Home News How Donald Trump’s developer dad and a Brooklyn rabbi saved a synagogue

How Donald Trump’s developer dad and a Brooklyn rabbi saved a synagogue

When congregants enter the Beach Haven Jewish Center in Gravesend, Brooklyn, they pass a small plaque hanging just outside the main sanctuary.

“Fred Trump. Humanitarian,” declare the gold embossed, all-caps letters. “Let this plaque be a token of our sincerest appreciation, never to be forgotten, always to be a shining light to all men who have faith.”

The plaque, inscribed Dec. 15, 1956, is the most visible reminder of an unlikely and mostly unknown friendship between the Lutheran real estate developer — and father of President Trump — and this enclave of Orthodox Jews in Brooklyn.

“I would say that the Beach Haven Jewish Center would not be what it is today, if not for Mr.

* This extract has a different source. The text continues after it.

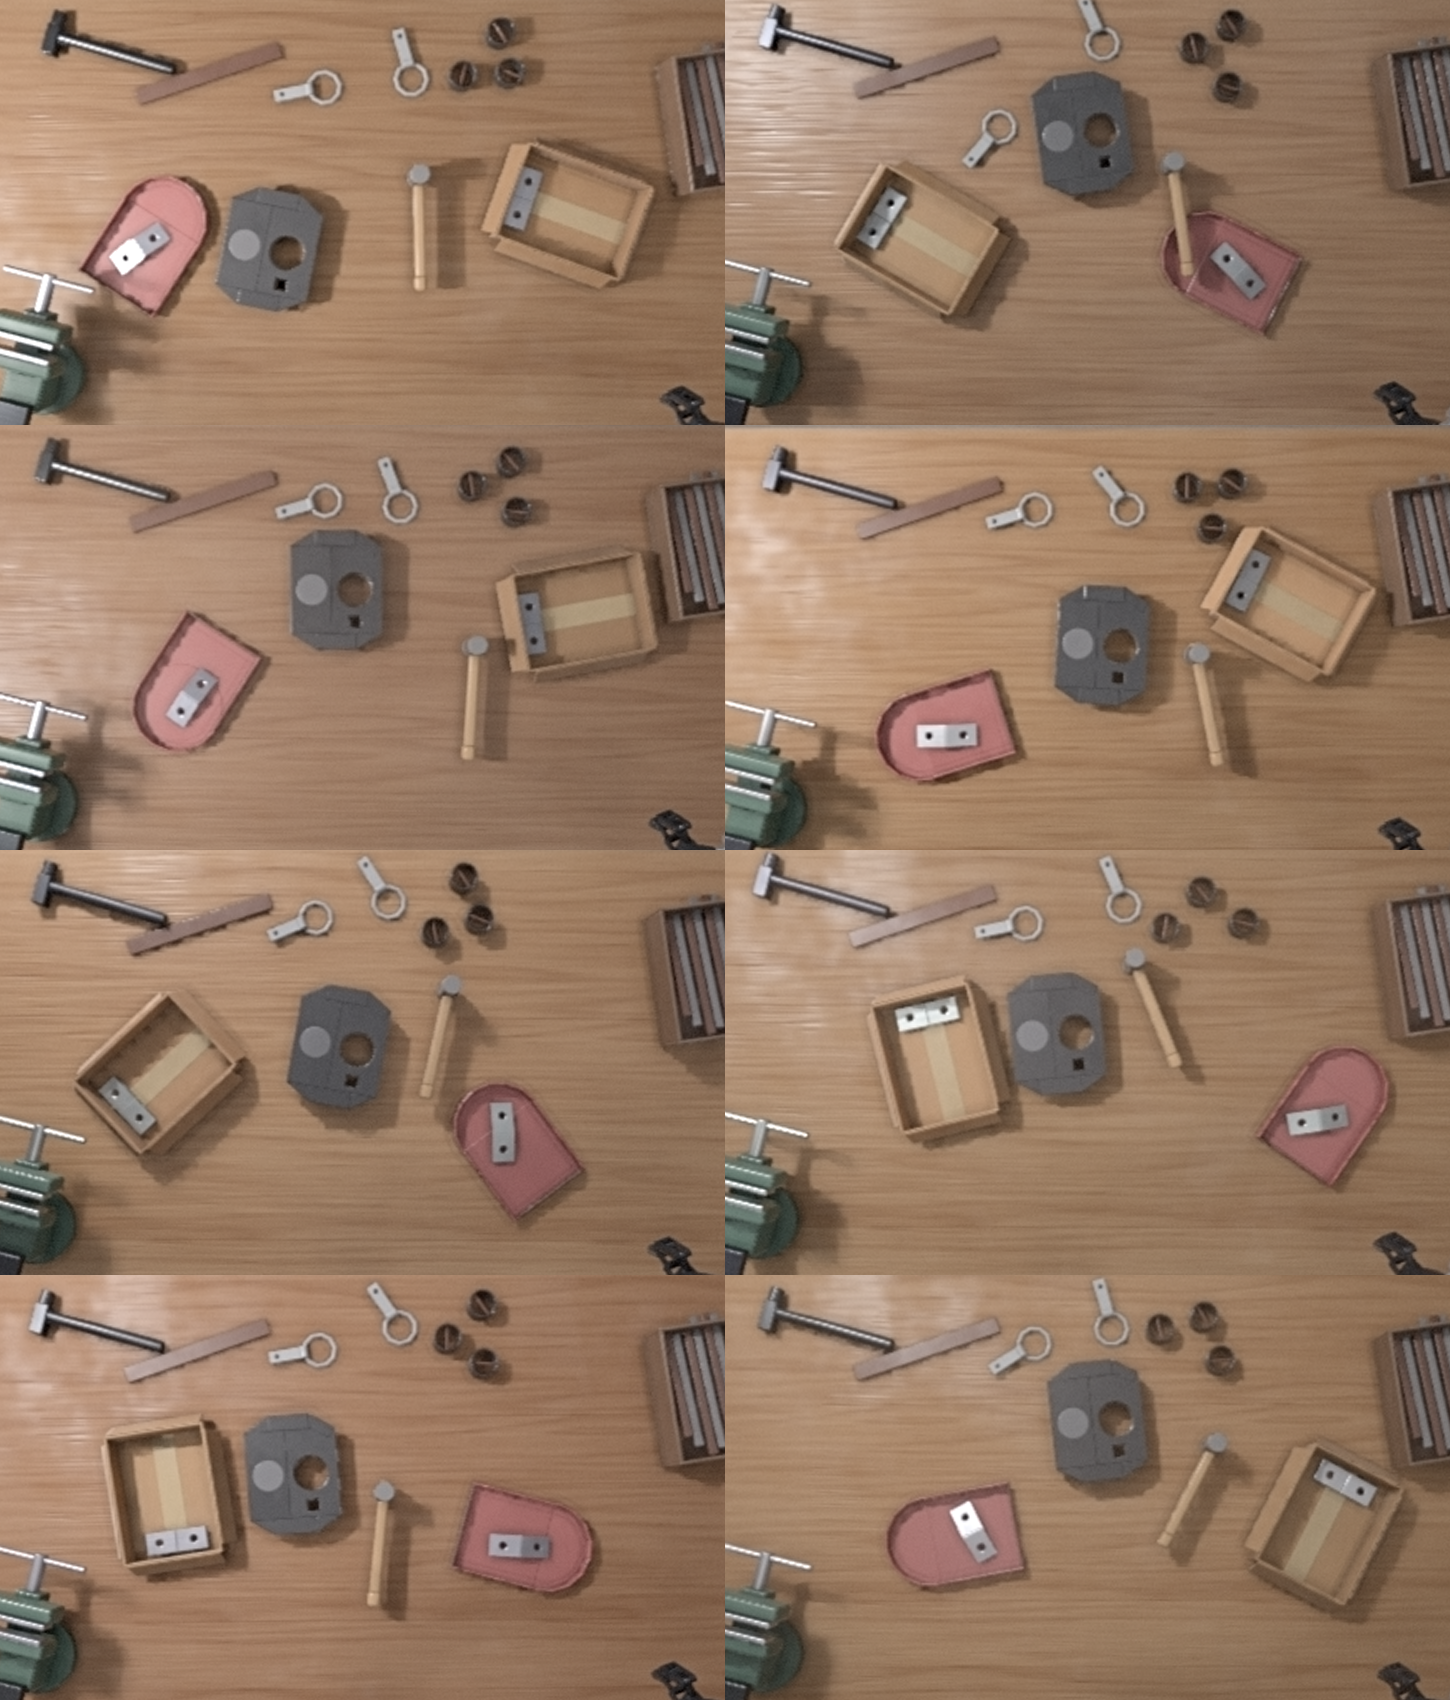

Fred Trump,” Rabbi Shimmy Silver told The Post. “We are grateful for his kindness and forever indebted to him for what he has done for our community,”

In the 1950s, Brooklyn’s Jewish community was exploding as new arrivals — many of them Holocaust survivors — tried to begin new lives.

This presented a dilemma for Rabbi Israel Wagner, whose congregation was starting to outgrow the garage of a building in Fred Trump’s Beach Haven development complex where it had been previously meeting.

So in 1955, he set out to meet the landlord.

Wagner, a native of Poland, wasn’t sure what to expect when he met Fred Trump. They had never spoken and the rabbi only knew the real estate magnate by his tough reputation.

The two hit it off immediately. Trump donated the land on Brooklyn’s Avenue Z, to Wagner’s congregation. A deed of sale from October 1955 shows the land officially transferring from Fred to the new Jewish center for $10. The elder Trump also financed much of the construction costs, as the new house of worship was born a year later.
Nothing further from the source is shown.